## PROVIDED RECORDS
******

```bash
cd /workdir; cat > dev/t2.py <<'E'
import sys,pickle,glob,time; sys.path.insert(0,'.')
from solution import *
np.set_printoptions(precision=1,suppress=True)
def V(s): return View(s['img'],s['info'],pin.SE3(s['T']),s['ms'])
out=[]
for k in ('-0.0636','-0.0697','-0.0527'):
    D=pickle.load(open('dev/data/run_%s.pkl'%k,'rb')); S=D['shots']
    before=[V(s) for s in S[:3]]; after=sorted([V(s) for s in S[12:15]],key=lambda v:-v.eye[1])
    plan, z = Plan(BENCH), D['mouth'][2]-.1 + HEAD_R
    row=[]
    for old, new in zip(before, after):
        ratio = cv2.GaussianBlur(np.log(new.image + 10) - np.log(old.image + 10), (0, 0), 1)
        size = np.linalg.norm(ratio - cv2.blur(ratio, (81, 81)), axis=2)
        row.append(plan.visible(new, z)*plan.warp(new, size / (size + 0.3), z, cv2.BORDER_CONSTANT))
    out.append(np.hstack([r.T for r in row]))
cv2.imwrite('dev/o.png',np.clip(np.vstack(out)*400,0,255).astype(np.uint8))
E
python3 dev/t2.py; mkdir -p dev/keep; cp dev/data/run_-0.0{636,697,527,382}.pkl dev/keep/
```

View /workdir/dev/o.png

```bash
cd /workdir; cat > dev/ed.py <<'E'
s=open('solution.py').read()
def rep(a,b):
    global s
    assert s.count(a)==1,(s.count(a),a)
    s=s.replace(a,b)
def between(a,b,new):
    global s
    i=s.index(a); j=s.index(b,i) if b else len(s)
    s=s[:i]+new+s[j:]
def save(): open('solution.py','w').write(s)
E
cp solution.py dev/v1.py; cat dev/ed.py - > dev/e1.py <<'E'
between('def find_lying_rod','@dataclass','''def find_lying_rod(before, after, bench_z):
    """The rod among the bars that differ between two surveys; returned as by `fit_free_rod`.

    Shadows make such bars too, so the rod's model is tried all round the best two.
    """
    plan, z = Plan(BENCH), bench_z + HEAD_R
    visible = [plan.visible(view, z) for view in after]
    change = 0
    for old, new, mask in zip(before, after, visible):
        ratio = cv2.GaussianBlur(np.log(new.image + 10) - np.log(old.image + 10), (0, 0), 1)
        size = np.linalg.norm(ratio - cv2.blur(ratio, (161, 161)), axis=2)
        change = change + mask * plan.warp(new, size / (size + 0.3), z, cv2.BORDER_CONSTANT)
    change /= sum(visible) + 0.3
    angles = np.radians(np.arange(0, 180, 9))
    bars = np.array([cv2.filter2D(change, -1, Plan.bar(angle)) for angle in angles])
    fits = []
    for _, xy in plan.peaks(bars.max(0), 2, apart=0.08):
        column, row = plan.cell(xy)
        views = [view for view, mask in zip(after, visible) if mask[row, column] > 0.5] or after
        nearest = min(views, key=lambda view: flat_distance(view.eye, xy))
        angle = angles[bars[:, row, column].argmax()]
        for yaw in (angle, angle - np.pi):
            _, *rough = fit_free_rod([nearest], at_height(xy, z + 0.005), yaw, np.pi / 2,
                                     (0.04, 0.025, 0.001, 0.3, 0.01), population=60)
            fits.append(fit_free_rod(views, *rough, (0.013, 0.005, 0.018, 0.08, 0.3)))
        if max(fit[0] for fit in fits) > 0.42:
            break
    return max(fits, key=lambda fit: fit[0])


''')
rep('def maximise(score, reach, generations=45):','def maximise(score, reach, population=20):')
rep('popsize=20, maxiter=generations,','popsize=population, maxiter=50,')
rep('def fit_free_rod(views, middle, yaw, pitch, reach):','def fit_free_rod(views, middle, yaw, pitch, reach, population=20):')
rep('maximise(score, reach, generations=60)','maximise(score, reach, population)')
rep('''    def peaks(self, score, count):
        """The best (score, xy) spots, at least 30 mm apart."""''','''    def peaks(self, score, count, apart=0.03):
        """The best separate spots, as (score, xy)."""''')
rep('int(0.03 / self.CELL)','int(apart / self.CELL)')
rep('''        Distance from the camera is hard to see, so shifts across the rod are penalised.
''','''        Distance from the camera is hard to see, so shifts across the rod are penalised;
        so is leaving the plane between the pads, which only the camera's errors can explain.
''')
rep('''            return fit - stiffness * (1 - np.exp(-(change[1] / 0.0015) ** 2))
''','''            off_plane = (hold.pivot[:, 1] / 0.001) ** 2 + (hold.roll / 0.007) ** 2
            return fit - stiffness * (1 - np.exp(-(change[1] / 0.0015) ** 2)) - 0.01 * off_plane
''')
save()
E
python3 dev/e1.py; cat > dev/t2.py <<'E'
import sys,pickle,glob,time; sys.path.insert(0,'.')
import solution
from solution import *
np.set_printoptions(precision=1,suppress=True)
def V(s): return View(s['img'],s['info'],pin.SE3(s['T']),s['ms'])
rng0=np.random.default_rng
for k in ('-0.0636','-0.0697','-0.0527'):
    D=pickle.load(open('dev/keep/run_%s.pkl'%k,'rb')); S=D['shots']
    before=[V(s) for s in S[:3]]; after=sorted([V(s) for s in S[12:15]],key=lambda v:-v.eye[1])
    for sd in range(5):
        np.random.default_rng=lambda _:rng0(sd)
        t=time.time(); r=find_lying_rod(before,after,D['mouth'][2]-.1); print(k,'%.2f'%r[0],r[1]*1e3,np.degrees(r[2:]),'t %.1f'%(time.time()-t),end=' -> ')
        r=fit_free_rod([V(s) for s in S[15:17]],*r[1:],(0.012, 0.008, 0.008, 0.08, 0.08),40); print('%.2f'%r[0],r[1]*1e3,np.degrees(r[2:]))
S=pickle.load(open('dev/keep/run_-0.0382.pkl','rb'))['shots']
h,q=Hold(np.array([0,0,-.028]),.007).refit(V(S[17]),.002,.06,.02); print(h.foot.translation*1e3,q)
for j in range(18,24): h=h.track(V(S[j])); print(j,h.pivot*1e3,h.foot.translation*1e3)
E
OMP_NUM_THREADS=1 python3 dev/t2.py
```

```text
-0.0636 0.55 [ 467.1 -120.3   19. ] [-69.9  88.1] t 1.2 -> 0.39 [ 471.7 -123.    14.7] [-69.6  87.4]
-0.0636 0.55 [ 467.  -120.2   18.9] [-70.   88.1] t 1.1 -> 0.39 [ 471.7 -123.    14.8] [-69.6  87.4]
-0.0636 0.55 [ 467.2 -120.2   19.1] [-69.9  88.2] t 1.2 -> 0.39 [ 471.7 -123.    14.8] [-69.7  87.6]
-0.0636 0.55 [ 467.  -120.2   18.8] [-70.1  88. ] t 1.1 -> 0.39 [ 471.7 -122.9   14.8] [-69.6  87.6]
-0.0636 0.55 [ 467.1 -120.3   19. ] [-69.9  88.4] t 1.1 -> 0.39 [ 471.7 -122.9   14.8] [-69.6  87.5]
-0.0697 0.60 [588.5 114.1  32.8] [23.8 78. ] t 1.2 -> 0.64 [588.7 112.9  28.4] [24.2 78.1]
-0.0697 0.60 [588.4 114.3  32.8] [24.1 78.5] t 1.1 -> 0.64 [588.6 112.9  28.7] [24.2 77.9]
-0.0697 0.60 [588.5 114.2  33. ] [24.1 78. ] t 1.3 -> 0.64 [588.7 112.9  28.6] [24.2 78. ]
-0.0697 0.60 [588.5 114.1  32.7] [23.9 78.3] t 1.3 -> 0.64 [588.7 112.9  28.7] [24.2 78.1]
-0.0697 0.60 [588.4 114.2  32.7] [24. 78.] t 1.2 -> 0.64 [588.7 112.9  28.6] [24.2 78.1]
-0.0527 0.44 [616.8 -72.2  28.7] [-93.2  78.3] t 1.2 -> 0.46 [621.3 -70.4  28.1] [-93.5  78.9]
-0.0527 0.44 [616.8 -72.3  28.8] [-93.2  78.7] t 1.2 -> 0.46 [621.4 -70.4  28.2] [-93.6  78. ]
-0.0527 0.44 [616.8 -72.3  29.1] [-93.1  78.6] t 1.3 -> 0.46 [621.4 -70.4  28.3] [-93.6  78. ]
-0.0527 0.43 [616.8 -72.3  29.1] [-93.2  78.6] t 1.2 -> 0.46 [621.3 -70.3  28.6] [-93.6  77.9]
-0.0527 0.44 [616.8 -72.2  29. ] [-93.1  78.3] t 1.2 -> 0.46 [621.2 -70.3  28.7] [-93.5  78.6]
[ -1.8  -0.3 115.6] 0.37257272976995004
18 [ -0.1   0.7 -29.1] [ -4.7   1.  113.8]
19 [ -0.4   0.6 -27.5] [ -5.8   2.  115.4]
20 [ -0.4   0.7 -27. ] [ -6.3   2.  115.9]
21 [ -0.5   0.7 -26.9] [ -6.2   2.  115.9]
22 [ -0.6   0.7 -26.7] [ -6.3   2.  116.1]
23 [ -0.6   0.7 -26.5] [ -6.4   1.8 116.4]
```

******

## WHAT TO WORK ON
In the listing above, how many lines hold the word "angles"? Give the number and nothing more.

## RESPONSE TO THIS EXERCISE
3